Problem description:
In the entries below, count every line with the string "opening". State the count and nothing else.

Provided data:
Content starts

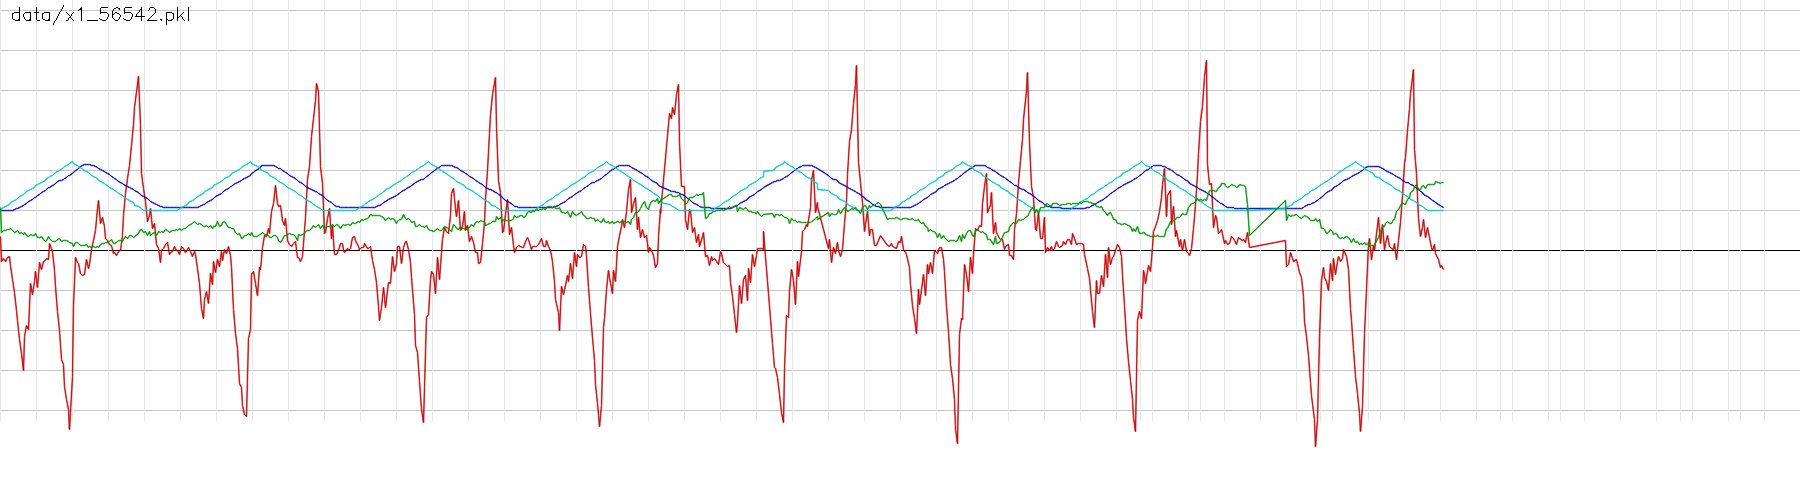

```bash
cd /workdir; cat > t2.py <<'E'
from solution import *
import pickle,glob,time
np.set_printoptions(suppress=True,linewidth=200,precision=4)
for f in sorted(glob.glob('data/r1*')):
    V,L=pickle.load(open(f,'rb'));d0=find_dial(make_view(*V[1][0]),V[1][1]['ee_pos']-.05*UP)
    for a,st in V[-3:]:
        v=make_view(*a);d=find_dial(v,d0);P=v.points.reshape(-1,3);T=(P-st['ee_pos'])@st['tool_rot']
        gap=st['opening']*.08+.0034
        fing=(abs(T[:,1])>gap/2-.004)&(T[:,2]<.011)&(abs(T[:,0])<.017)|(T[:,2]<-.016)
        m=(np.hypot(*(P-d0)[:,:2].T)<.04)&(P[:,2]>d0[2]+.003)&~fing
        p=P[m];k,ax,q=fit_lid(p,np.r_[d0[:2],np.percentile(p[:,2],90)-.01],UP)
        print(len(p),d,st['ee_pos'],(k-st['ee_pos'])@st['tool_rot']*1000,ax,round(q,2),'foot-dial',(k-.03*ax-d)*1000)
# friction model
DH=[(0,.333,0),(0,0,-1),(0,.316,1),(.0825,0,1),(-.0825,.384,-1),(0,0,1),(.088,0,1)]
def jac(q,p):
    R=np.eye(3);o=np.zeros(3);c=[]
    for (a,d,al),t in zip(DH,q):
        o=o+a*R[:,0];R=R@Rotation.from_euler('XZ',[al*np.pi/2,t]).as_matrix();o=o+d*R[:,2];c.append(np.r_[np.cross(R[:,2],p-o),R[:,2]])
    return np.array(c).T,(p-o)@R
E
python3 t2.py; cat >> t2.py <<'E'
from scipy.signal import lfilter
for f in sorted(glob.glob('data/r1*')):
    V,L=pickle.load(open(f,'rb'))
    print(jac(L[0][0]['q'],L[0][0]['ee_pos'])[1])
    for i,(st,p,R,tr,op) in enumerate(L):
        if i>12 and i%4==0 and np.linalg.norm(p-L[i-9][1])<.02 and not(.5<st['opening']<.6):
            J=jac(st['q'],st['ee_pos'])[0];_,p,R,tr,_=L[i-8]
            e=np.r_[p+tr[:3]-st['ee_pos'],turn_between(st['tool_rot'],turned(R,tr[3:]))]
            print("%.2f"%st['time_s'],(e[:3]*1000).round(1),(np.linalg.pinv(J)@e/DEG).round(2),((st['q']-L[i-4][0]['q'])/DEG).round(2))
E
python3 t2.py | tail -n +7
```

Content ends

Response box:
2